Think lower ABV cocktails have less flavour, then think again! Leading World Class bartender, Tess Posthumus discusses inventive ways to create lower ABV cocktails to help create a variety of serves for your customers without affecting the quality and flavour.

The first cocktail competition I won was also the first cocktail competition I entered. Call it beginners luck or blame it on the fact that this was a non-alcoholic cocktail competition and the fact that I had been able to practise this style of drinks from an early age. A good bartender has to be able to create delicious drinks for everybody - and that includes people who choose not to drink or want to drink lower alcohol serves

Why lower alcohol serves?

The trend of low alcohol serves is on the rise, with many bars having a whole section of their menu dedicated to these drinks.

In the past, these lower alcohol cocktails didn’t really have a category name and in most classic cocktail books you’ll find this style of drink under the wine section. This changed when Dinah Sanders published her book ‘The art of the shim, Low-alcohol cocktails to keep you level’. Dinah started calling them shim cocktails, after a carpentry word for the small bits of wood used to keep everything level. Recently low ABV serves have also adopted other names such as spritzer (if soda added) or low proof serves.

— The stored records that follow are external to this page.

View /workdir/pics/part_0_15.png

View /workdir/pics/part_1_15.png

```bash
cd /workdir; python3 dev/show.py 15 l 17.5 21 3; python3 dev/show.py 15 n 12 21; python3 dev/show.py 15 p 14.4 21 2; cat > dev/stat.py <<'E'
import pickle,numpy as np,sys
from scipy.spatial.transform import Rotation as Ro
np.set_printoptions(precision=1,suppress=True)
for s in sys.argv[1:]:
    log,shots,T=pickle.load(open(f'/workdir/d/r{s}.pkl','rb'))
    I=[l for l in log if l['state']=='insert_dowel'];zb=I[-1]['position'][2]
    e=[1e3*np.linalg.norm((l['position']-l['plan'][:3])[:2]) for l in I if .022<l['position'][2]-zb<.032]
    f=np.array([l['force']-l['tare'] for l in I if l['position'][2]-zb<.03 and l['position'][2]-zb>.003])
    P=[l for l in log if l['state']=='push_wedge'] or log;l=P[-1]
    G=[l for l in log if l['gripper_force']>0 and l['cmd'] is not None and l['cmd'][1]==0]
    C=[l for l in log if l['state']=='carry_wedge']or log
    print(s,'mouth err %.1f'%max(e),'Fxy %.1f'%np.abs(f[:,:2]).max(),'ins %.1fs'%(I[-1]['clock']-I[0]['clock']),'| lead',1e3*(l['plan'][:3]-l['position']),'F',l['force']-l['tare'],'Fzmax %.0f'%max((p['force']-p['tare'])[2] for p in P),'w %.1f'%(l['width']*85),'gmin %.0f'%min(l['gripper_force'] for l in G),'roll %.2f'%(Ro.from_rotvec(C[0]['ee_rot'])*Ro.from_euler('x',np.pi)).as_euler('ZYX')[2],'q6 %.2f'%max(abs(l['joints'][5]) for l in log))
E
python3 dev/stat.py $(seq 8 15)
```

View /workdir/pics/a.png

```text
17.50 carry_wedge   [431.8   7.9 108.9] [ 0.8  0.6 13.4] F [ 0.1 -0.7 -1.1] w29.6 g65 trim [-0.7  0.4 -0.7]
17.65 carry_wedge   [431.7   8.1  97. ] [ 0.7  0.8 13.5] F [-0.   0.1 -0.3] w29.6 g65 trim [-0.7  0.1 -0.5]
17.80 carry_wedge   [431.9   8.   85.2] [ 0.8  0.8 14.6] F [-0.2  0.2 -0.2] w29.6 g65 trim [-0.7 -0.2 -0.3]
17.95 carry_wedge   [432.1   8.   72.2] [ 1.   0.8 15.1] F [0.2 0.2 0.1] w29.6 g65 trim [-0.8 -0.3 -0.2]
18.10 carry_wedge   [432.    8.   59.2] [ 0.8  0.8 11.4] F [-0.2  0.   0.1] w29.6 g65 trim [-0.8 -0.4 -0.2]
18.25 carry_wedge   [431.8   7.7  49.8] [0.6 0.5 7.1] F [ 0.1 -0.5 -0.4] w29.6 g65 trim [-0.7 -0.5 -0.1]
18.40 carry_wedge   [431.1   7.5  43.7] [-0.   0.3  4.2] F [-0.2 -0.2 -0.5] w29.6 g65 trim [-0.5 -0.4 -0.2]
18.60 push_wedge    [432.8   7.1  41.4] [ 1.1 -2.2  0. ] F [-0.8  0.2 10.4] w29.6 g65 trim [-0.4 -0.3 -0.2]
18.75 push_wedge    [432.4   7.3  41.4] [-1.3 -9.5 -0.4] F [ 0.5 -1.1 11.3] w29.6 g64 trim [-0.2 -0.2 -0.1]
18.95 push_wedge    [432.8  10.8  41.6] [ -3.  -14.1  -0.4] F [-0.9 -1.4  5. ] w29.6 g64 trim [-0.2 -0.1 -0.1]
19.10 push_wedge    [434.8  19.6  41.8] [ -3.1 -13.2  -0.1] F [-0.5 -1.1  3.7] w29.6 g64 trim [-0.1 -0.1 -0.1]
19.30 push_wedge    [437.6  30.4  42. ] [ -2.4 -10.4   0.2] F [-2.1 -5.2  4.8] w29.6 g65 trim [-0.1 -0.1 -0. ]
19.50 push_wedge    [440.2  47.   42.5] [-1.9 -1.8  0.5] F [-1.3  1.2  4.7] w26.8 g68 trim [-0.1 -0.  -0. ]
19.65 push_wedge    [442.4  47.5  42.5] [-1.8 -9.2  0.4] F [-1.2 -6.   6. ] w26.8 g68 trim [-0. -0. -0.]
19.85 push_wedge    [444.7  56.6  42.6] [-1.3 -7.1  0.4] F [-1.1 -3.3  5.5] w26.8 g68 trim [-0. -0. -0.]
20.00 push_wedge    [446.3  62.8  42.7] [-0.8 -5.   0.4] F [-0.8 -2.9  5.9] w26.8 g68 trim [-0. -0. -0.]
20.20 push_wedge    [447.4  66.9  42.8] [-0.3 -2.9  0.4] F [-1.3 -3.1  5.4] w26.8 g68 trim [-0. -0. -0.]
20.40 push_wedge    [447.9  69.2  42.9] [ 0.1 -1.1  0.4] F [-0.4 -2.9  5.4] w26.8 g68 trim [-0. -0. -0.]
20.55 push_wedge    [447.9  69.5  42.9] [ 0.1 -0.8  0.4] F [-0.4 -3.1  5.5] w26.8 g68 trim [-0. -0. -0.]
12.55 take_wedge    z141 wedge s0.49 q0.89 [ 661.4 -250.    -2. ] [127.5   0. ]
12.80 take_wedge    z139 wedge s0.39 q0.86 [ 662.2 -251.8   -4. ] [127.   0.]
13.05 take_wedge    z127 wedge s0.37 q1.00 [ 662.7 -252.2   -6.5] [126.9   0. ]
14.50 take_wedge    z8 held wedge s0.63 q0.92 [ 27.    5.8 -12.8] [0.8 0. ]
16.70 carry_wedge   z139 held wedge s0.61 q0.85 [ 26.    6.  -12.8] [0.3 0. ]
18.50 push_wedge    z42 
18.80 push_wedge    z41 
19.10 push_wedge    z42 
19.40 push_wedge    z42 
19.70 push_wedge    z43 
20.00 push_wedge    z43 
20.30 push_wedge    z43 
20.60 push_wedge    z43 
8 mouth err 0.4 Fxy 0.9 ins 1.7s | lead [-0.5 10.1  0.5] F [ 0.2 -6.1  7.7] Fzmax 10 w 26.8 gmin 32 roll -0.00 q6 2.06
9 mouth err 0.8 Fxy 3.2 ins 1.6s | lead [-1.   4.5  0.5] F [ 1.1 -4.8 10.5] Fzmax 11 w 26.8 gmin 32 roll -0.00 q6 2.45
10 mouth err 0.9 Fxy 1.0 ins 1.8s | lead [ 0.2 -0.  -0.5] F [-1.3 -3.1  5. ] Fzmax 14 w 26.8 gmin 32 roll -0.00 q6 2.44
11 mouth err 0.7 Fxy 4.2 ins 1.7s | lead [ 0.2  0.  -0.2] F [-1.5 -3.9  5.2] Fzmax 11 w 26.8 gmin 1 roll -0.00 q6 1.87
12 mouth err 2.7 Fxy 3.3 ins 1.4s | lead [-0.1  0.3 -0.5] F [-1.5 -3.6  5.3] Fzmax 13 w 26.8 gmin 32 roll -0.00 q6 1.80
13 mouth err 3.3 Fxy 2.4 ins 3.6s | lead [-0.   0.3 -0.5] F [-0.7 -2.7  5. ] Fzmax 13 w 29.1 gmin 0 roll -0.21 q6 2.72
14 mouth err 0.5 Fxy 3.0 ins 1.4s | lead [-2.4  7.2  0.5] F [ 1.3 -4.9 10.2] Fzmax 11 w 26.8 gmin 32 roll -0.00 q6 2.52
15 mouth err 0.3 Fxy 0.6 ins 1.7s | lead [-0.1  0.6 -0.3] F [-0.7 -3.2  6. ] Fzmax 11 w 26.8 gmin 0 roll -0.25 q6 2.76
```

Low alcohol serves are a great way to add diversity to your menu and give you more options to offer different customers. These serves also work really well for various occasions such as early afternoon or summer.
Another benefit of offering low alcohol serves is that they can really help ensure your guests drink responsibly. These serves allow your customers to have the option to drink less alcohol but still get the same quality and experience as everyone else.

How to create exciting lower alcohol serves

The tricky part in creating low alcohol cocktails is that you need to create complexity and volume.

When I make low alcoholic serves, in order to ensure I don’t just create a glass of juice with a little bit of alcohol, I try to use interesting ingredients and mature flavours such as bitter and spicy components.

You can also do this by using bitters and herbal ingredients as well as vegetable juices, wine based products and amaro. Also you could add more syrups and acids to get volume and flavour but keep the balance. Just make sure you don’t overpower the base spirit so you don’t taste the gin or whisky anymore. A couple of drops or dashes of cocktail bitters also work very well in adding an extra layer of complexity into the drink.
When creating your low alcohol serves (or any serves in fact) make sure you always use fresh ingredients. Don’t buy bottled lemon or lime juice but use a Mexican elbow instead and juice them to order. This way you get as much freshness as possible.

Another tip is to use lots of ice. The more ice, the longer your drink will stay cold and the less your serve will dilute. As for garnishes, if you’re not sure what type of garnish to use for a particular cocktail, use a complementary flavour or aroma to any of the drinks ingredients.

When to serve them

These lower alcohol serves can be a great addition to your menu for various opportunities, such as summer and afternoon occasions, when people are often looking for a lighter alcohol serve.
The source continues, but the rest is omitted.